But Arthur was not in condition to give an intelligible answer. He stammered out something, and rushed toward me, apparently with the intention of striking me, but his father caught his arm and led him away, speaking very earnestly to him in a low tone, and as he went he threw a furious look at me.

My blood, already excited, was now boiling in my veins. The next thing I remember I was walking arm-in-arm with the commerzienrath--I have never been able to understand how I did it--and passionately complaining to him of the crying outrage I had received from my best friend, for whom I was at all times ready to sacrifice fortune and blood. The commerzienrath seemed as if he would die with laughing. "Fortune and blood!" he cried; "as for the fortune"--here he shrugged his shoulders and blew out his cheeks--"and as for the blood"--here he nudged me with his elbow in the side. "Full blood, capital blood, of course.

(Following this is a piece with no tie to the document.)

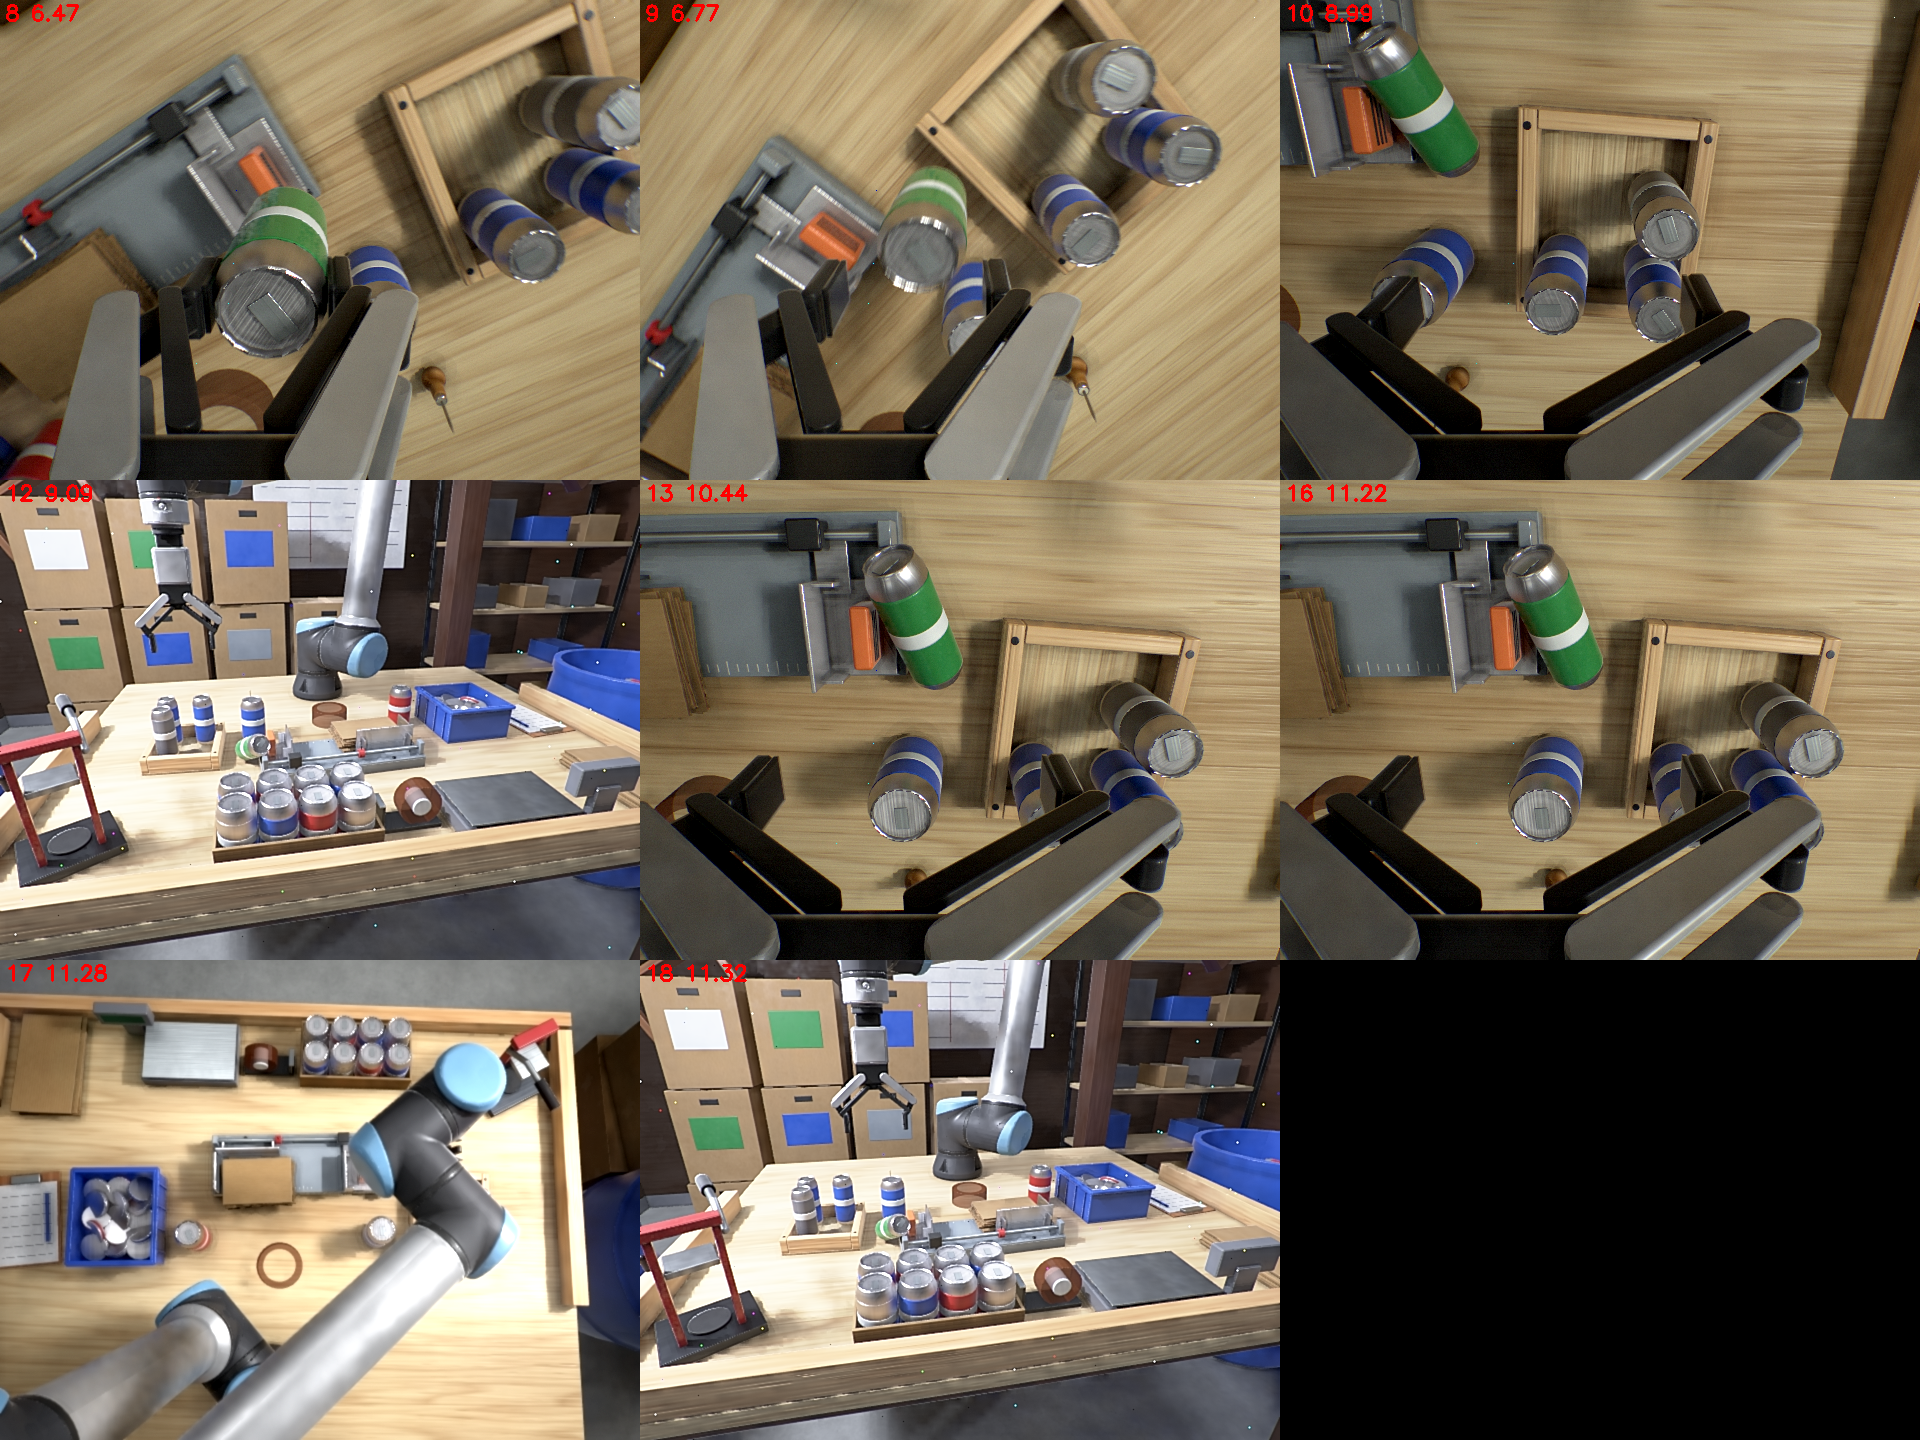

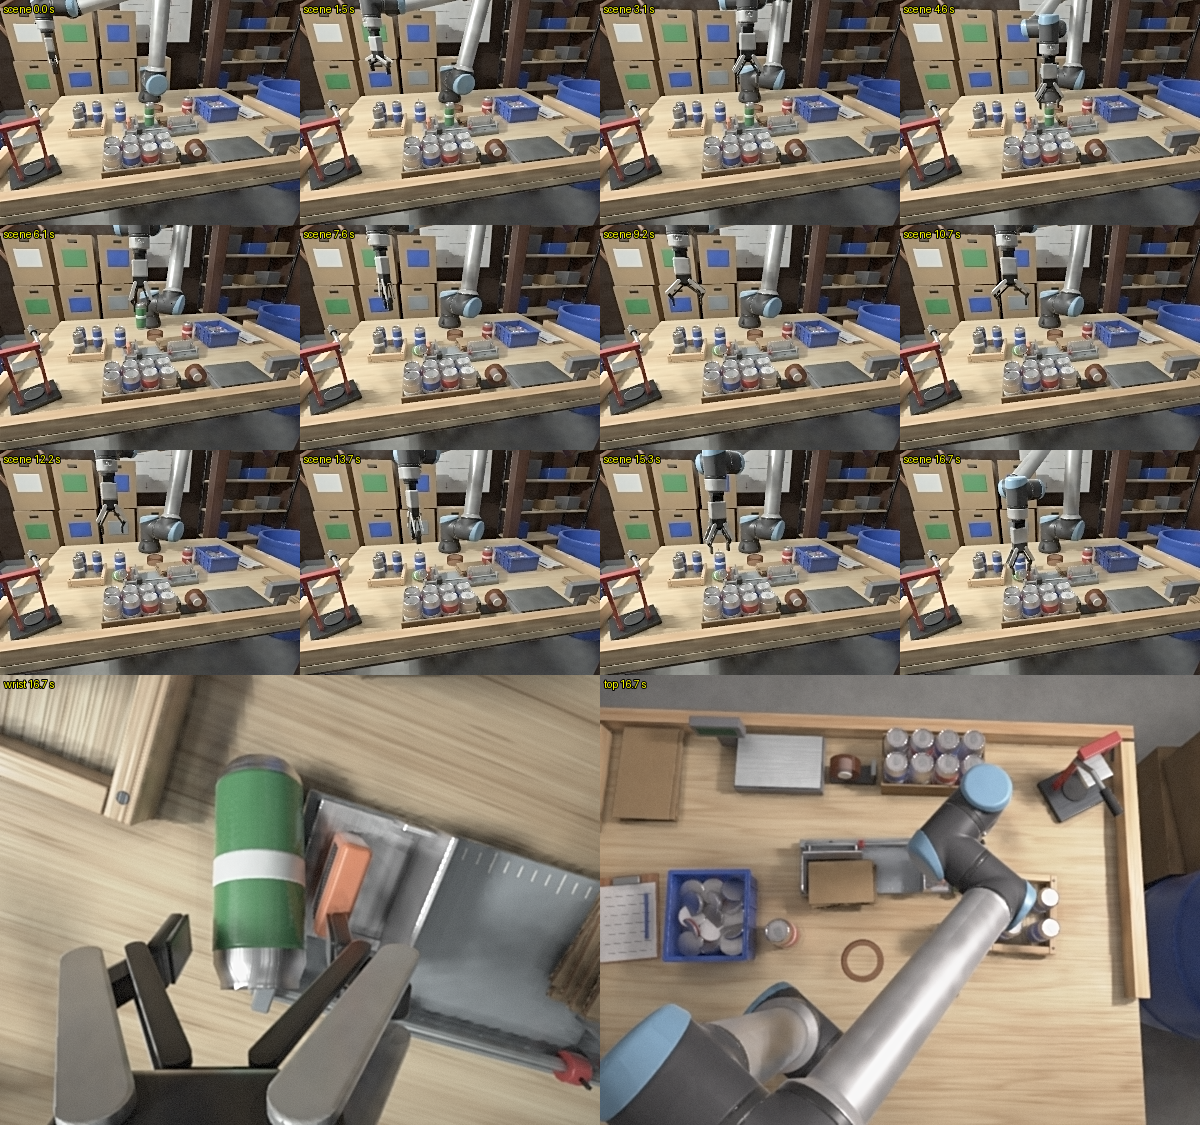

I have had one of the breed myself; a Kippenreiter! Baroness Kippenreiter! My Hermann, at all events, is of the half blood. There she runs; is she not an angel? Pity she was not a boy: that's the reason I always call her Hermann. Hermann! Hermann!"

The little maid came running: she had on a red scarf, which her father, after kissing her, wrapped closer around her delicate shoulders.

"Is she not an angel--a pride?" he went on taking my arm again. "She shall have a count for a husband; not a poor, penniless sprig of nobility, like my brother-in-law, nor like his drunken brother at Zehrendorf, nor the other, that sneaking fellow, the penitentiary superintendent at What-d'ye-call-it. No, a real count, a fellow six feet high, just like you, my boy, just like you!"

The short commerzienrath tried to lay his two fat hands upon my shoulders, and tipsy emotion blinked in his eyes.

"You are a capital fellow, a splendid fellow. Pity you are such a poor devil; you should be my son-in-law. But I must call you thou: thou mayst say thou to me, too, brother!" and the worthy man sobbed upon my breast and called for champagne, apparently with a view of solemnly ratifying the bond, of brotherhood after the ancient fashion.

I have my doubts whether he carried this design into effect: at all events I remember nothing of the ceremony, which could scarcely have escaped my memory. But I remember that not long after I was in the engine-room with a bottle of wine, hobnobbing with my friend Klaus, and swearing that he was the best and truest fellow in the world, and that I would appoint him head-stoker in hell as soon as I got there, which would not be long coming as I must have a settlement with father this evening, and that I would let myself be torn in pieces for him at any time, and that I would be glad if it were done right at once, and that if the great black fellow there did not stop swinging his long iron arm up and down I would lay my head under it, and there would be an end of George Hartwig.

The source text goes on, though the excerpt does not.